Potsdamer Neueste Nachrichten 16.01.2007
ZUM THEMA
Linkspartei.PDS: Fusion nicht über die Köpfe der
Bürger Vom Fusionsgedanken aufgeschreckt
Nach Versäumnissen will die Teltower SPD mehr als bisher die Region als
einheitlichen Wachstumskern darstellen
Eine jetzt gebildete Arbeitsgruppe aus
Mitgliedern der Linkspartei.PDS der drei Ortsverbände Stahnsdorf, Kleinmachnow
und Teltow sowie Vertretern der PDS-Fraktion im Landtag Brandenburg hat sich
mit Fragen der Fusion der drei
Kommunen beschäftigt. In der Beratung spielte vor allem die unbedingte
Einbeziehung der Bürger in den Prozess eines möglichen Zusammenschlusses der
Kommunen die entscheidende Rolle. „Nichts sollte über die Köpfe der Bürger
entschieden werden,“ heißt es in einer Presseerklärung der Linkspartei von
gestern.
Diese Überlegungen ergaben sich vor
allem aus den schon von anderen
Parteien benannten Terminen einer
Fusion der drei Kommunen. Der nächste Schritt wird nun zunächst die Erarbeitung
eines Materials zur Diskussion in den Basisorganisationen der
Partei sein. Dort sollen die Vor- und Nachteile für oder gegen eine Fusion
jeder einzelnen Kommune erläutert
werden. Aus den Diskussionen heraus soll bis Mitte des Jahres eine Empfehlung
für die Mandatsträger in den drei Ortsparlamenten zum weiteren Umgang mit dem
Thema ausgesprochen werden.
Teltow - Man hatte sie als Buh-Mann ausgemacht – die Teltower SPD. Weil sich
die Genossen vermeintlich so sehr freuten, dass ihre Stadt künftig als
Mittelzentrum gefördert werden soll, warf man ihnen vor, die Region aus dem
Blick zu verlieren. Vor allem Stahnsdorfs Bürgermeister Gerhard Enser (CDU) und
sein Kleinmachnower Amtskollegen Wolfgang Blasig (SPD) vermochten eine
derartige Reaktion in der Nachbarstadt auszumachen und verabredeten daher eine
engere Zusammenarbeit ihrer beiden Orte – bis hin zu einer Fusion. Seitdem
sieht sich Teltow isoliert. Trotzig blick Bürgermeister Thomas Schmidt (SPD)

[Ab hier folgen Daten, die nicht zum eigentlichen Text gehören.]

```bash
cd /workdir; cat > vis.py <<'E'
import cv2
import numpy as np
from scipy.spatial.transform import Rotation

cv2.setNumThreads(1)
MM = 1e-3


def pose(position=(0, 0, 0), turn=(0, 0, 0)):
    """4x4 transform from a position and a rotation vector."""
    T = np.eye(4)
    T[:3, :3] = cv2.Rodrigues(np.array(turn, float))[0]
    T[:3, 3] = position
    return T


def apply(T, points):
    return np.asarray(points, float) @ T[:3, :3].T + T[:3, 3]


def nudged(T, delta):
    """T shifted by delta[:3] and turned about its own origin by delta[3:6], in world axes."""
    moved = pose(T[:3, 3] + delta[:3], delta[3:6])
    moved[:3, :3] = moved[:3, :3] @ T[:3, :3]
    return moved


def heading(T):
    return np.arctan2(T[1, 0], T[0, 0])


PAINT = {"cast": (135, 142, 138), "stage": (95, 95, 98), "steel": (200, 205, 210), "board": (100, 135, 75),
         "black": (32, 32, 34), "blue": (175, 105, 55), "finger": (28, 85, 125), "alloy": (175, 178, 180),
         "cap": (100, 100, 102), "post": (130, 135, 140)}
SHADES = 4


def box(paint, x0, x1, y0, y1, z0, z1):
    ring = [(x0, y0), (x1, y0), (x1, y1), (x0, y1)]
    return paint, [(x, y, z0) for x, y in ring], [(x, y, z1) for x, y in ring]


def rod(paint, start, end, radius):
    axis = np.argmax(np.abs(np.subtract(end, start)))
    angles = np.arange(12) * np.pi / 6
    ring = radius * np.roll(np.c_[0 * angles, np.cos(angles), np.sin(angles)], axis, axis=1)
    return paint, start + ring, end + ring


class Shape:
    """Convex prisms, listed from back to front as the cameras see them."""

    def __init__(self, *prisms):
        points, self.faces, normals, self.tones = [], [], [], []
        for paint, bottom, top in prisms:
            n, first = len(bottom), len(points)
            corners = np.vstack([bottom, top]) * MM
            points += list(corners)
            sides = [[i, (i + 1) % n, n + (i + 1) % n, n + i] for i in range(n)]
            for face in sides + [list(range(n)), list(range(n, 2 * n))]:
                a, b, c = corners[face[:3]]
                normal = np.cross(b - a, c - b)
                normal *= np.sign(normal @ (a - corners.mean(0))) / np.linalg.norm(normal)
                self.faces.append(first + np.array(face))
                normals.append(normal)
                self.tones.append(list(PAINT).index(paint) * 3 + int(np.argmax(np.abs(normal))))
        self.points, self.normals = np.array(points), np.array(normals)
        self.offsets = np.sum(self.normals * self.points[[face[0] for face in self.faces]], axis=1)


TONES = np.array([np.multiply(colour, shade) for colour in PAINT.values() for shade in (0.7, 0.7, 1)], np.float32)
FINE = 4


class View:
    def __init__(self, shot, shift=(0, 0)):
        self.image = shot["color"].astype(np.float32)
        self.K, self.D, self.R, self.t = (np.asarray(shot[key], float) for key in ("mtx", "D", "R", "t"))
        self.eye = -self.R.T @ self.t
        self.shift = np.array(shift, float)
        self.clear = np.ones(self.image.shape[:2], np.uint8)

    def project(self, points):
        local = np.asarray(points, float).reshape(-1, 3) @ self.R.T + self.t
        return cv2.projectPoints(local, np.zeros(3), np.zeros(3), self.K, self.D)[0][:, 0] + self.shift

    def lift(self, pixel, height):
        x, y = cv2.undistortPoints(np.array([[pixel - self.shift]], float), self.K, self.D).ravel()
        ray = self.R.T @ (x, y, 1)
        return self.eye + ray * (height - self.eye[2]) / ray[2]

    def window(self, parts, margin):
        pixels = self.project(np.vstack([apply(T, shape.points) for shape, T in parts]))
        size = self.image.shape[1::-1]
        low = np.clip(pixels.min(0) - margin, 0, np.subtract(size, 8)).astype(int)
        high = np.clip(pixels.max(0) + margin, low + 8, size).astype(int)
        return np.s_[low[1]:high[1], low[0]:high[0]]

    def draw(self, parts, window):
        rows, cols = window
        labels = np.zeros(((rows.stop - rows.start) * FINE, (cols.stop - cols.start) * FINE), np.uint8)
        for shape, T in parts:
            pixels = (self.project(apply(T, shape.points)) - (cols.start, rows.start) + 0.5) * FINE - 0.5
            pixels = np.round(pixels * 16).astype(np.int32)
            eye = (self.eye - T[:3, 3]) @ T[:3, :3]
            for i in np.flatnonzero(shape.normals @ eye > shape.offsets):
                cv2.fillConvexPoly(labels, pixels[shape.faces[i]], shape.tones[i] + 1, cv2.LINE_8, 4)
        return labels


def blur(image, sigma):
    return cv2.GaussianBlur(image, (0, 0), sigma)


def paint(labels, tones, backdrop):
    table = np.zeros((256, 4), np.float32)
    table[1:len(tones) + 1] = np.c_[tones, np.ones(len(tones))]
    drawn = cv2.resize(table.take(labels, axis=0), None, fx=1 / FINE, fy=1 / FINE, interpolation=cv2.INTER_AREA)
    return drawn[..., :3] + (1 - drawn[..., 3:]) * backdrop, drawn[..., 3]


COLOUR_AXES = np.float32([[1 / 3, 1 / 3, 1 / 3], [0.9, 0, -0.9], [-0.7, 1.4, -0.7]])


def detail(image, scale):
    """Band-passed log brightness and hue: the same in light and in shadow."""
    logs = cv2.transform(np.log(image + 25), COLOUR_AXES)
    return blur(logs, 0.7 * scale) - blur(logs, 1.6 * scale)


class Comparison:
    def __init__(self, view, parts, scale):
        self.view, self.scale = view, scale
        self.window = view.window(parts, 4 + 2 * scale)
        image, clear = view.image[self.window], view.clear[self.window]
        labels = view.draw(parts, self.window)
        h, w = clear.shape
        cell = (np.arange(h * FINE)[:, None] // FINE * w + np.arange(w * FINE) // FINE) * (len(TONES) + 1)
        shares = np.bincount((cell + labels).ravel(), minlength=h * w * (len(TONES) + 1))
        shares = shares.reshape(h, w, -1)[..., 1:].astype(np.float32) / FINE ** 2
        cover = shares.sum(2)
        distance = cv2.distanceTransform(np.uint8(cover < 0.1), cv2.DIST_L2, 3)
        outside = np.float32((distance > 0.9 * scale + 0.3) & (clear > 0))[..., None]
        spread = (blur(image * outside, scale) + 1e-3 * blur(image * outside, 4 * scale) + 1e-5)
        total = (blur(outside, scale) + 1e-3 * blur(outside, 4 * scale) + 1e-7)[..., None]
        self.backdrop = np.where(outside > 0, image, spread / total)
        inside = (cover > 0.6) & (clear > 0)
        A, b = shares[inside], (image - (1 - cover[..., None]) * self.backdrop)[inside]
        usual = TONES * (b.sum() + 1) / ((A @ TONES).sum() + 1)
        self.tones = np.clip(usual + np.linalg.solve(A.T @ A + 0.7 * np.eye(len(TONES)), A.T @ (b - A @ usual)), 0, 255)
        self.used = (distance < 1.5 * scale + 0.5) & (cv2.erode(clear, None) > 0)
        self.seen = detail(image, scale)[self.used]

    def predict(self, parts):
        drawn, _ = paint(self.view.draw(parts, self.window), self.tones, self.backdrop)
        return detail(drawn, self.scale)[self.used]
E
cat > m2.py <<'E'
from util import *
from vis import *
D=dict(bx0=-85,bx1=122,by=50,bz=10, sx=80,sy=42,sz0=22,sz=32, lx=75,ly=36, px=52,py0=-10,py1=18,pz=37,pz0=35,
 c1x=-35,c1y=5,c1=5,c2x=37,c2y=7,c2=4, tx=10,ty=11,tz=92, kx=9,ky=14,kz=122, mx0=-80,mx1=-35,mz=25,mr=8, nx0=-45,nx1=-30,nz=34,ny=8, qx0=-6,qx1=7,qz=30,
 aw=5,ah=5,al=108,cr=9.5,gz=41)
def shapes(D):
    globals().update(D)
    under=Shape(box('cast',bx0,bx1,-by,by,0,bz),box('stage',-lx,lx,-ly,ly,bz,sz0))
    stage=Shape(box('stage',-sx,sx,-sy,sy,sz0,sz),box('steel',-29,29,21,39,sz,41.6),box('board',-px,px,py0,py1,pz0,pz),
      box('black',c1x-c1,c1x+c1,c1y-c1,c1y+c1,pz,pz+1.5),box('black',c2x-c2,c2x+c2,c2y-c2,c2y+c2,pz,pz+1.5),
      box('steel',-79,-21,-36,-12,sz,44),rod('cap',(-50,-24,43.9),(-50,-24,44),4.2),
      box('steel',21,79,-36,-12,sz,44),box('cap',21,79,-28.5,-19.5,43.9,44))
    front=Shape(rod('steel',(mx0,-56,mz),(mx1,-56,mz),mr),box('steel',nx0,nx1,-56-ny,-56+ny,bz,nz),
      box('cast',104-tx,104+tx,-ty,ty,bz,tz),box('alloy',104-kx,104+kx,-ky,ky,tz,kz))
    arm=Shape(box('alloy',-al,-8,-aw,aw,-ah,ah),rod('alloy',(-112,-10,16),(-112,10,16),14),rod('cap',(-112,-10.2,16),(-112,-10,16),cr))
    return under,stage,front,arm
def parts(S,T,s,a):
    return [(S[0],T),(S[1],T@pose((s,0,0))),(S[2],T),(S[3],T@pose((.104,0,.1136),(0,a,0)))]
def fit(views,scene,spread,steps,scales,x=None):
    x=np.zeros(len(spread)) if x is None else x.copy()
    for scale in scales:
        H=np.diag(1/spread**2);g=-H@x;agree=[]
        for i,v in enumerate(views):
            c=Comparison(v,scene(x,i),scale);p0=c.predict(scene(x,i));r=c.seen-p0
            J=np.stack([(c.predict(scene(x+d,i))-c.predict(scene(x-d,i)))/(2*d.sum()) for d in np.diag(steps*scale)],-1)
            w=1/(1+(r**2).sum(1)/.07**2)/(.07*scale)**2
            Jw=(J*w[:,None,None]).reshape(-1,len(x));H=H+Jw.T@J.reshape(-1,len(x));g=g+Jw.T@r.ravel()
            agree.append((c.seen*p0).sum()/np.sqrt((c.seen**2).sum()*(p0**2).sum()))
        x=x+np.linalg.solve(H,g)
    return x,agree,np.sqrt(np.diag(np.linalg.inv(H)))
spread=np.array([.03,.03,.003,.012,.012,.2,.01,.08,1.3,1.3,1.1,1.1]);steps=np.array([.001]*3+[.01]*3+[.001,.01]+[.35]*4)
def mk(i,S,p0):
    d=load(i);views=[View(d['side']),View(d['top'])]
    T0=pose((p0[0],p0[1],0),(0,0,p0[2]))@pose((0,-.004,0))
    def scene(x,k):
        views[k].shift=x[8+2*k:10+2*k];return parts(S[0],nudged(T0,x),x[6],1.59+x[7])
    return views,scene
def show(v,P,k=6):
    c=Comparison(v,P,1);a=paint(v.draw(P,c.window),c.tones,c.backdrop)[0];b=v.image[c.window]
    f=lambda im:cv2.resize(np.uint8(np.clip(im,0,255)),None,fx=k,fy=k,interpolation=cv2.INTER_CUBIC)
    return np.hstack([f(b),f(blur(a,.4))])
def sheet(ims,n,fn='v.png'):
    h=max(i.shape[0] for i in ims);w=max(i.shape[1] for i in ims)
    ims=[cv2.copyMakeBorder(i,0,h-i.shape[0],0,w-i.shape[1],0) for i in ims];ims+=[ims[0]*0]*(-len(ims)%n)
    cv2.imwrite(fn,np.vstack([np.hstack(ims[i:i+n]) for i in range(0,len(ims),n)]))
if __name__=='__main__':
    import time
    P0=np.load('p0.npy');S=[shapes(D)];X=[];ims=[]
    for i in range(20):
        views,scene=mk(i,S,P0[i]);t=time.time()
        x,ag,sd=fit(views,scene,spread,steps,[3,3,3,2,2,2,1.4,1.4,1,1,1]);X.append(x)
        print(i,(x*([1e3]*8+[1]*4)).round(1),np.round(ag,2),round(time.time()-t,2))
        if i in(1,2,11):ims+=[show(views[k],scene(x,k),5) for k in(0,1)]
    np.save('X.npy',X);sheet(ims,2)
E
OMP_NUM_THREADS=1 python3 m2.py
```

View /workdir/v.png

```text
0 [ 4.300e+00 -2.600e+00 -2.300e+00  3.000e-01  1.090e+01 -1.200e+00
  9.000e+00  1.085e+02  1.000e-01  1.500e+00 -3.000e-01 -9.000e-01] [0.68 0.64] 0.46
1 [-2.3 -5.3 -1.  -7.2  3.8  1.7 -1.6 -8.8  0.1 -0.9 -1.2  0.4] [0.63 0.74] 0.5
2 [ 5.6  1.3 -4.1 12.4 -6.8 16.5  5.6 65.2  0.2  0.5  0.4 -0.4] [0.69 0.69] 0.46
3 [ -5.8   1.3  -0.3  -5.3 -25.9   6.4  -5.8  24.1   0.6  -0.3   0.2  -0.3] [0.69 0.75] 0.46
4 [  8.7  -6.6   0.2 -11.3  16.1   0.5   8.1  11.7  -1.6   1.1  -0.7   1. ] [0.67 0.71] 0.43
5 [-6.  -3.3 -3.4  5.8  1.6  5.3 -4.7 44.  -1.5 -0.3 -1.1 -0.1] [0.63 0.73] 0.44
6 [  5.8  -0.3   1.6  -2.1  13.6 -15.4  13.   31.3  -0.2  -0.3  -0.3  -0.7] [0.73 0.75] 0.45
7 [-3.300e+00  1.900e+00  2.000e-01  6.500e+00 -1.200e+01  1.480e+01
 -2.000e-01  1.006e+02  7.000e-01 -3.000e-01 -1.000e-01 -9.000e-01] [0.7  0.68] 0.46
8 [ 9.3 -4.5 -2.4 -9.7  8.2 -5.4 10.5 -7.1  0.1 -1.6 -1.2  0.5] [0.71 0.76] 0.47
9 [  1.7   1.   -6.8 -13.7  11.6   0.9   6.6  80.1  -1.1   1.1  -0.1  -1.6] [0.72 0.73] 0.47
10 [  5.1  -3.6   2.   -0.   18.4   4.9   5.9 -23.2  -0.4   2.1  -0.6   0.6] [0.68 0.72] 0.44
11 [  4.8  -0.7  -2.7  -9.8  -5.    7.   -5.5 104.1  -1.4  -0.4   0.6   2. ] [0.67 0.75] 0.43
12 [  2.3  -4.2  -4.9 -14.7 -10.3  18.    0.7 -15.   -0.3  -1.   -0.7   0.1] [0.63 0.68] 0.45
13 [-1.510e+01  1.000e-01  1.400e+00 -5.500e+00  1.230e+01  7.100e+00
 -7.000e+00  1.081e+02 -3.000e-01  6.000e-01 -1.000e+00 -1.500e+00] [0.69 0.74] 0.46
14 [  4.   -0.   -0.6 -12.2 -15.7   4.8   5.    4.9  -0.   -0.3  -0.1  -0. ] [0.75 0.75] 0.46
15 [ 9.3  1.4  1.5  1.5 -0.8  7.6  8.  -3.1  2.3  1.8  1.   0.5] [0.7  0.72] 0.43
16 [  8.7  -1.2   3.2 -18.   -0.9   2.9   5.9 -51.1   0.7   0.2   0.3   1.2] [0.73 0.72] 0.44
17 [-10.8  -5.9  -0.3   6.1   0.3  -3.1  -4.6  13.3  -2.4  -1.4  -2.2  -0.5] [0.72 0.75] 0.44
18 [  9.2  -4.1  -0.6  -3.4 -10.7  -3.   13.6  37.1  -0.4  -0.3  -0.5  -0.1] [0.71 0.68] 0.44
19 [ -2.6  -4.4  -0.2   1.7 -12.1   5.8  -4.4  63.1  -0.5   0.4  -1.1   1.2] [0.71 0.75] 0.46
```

zur anderen Seite: Auch im benachbarten Landkreis Teltow-Fläming ließen sich
Partner finden.
Man mag über das Kalkül der aufgegebenen Heiratsanzeige grübeln, man kann über
die Motivation spekulieren und sich fragen, wie ernst es Blasig und Enser ist.
Eines haben sie jedoch erreicht: Vehement wie nie zuvor betont die Teltower SPD
die Notwendigkeit einer regionalen Zusammenarbeit, um den Landesoberen zu
beweisen, dass man die Potenziale der Region sehr wohl als gemeinsame
Entwicklungs- und Vermarktungsaufgabe begreift. „Sicher“, so räumt SPD-Ortschef
Frank Fromm ein, „durch das Fusionsgerede fühlen wir uns provoziert zu
reagieren.“ Man habe die Thematik unterschätzt, als das Land ankündigte,
künftig mehr „Stärken stärken“ zu wollen, indem regionale Wirtschaftskerne
definiert werden und Brandenburg neu gegliedert wird. Es galt als sicher, dass
das Trio am Teltowkanal als aufstrebende Wirtschaftsregion gesehen und die
Tradition als alter Industriestandort anerkannt wird. Nach dem
Selbstverständnis der hiesigen politischen Akteure galt die Region auf der
neuen Landkarte märkischer Förderstandorte als gesetzt. Und so überließ es
nicht nur die SPD vornehmlich den drei Bürgermeistern, – quasi pro forma – das
regionale Bewerbungsschreiben aufzusetzen. Weder aus der regionalen
Parteienlandschaft, noch aus der Kommunalen Arbeitsgruppe „Der Teltow“, die
eigens als Gremium für ein besser abgestimmtes Miteinander gegründet wurde, gab
es ein intensives und nachhaltiges In-Szene-Setzen gemeinsamer Interessen und
Stärken. „Wir waren überzeugt, dass das Land unser Potenzial anerkannt“, meint
Teltows SPD-Fraktionschef Berndt Längrich. „Schließlich sind wir nicht zu übersehen.“
Doch selbst, als das Land im vergangenen Herbst die Region als Wachstumskern
und gemeinsames Mittelzentrum nicht berücksichtigte, blieb eine konsequente
Reaktion aus. Lediglich der SPD-Landtagsabgeordnete Jens Klocksin bemühte sich
in einer engagierten Studie nachzuweisen, dass die Landesregenten irren. Doch
erst das von Blasig und Enser angestrengte Hochzeitgeläut weckte auf und führte
vor einigen Tagen Sozialdemokraten aller drei Orte zusammen. Ihr Tenor: eine
Fusion von Kleinmachnow und Stahnsdorf ist der falsche Weg. Ein Zweier werde
den Anforderungen, den Chancen und Potenzen der Region nicht gerecht. Hat man
die Stärken und Kompetenzen bislang nicht mit dem nötigen Ernst und Nachdruck
betont, sei es dennoch nicht zu spät, sich als Regionaler Wachstumskern zu
bewerben. Denn nach wie vor erfüllen Kleinmachnow, Stahnsdorf und Teltow
zusammen die Kriterien, nach denen das Land seine Förderregionen auswählt.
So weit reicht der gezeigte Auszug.